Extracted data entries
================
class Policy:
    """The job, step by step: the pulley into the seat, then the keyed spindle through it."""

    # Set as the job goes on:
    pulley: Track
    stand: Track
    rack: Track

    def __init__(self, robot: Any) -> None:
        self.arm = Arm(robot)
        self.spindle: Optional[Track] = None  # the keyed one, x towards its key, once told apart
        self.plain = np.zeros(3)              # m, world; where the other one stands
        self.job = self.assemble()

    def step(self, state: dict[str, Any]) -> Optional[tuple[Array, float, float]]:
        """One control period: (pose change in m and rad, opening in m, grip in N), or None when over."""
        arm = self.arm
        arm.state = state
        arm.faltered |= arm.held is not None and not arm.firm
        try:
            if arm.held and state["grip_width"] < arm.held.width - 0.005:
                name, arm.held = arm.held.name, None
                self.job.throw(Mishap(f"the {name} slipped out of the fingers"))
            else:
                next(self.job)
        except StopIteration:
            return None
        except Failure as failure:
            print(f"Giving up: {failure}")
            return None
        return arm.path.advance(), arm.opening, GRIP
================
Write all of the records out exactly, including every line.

class Policy:
    """The job, step by step: the pulley into the seat, then the keyed spindle through it."""

    # Set as the job goes on:
    pulley: Track
    stand: Track
    rack: Track

    def __init__(self, robot: Any) -> None:
        self.arm = Arm(robot)
        self.spindle: Optional[Track] = None  # the keyed one, x towards its key, once told apart
        self.plain = np.zeros(3)              # m, world; where the other one stands
        self.job = self.assemble()

    def step(self, state: dict[str, Any]) -> Optional[tuple[Array, float, float]]:
        """One control period: (pose change in m and rad, opening in m, grip in N), or None when over."""
        arm = self.arm
        arm.state = state
        arm.faltered |= arm.held is not None and not arm.firm
        try:
            if arm.held and state["grip_width"] < arm.held.width - 0.005:
                name, arm.held = arm.held.name, None
                self.job.throw(Mishap(f"the {name} slipped out of the fingers"))
            else:
                next(self.job)
        except StopIteration:
            return None
        except Failure as failure:
            print(f"Giving up: {failure}")
            return None
        return arm.path.advance(), arm.opening, GRIP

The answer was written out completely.